Пока стояла погода, надежда на встречу не угасала. Снял на неделю комнату в чистеньком домике приветливой и ласковой бабки Вяткиной — она всякий раз допытывалась: «Какие новостя-то, сказывай. Мотри, паря, поди увел твою беленькую какой ни есть чёрный кабказец». И подбрасывала новую муку: страна кишит уголовниками, они шастают по поездам, грабят, убивают, сбрасывают на ходу… Когда же задождило, я и вовсе пал духом. Наползли низкие темно-серые тучи с раскудлаченными краями, и из них бесконечно цедил нудный дождь. Он залил мою последнюю надежду.

Измученный думами и тревогами, скользя как по намыленной тропе, я шёл в свою завозню. Неожиданно кто-то сильно постучал в оконную раму. Через открытую форточку звал начальник почты Николай Редькин: «Из райцентра звонила ваша жена. Она ждёт там на почте». Я остолбенел. Как в такую непогодь, такое бездорожье она сумела добраться до нас? Постоял, плохо соображая, что к чему, и пошел ей навстречу. Я не шёл, а бежал по затопленной грязью дороге, по залитым водою колдобинам. По обочинам шелестела мокрая листва, иглица лиственниц и елей искрилась мелкими бусинками дождинок. В висках стучало от волнения и быстрой ходьбы, мысли мешались, и никак не верилось, что сегодня увижу свою «декабристку», думал, как доберёмся обратно до Биазы. Тревоги сменялись воспоминаниями, перед глазами проходила моя короткая и путаная жизнь, не оставляло проклятое — за что? И неужели мне суждено до самой могилы страдать в этой глуши с клеймом политического преступника под бдительным надзором жестокости и недоверия?

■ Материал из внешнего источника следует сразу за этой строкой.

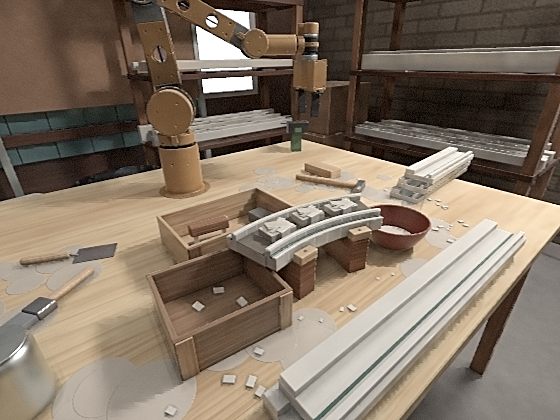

Самое обидное – ощущать свою беспомощность, убеждать людей, знакомых, которые тебя знали и верили тебе, что ты ни в чём не виноват.

Следователи, прокуроры, судьи давно убедились в этом, но страх за свою шкуру толкает их на преступления, издевательства, на уничтожение невиновных. В нашем плановом хозяйстве и они имеют свой план, и выполняют его себе на радость, людям на горе.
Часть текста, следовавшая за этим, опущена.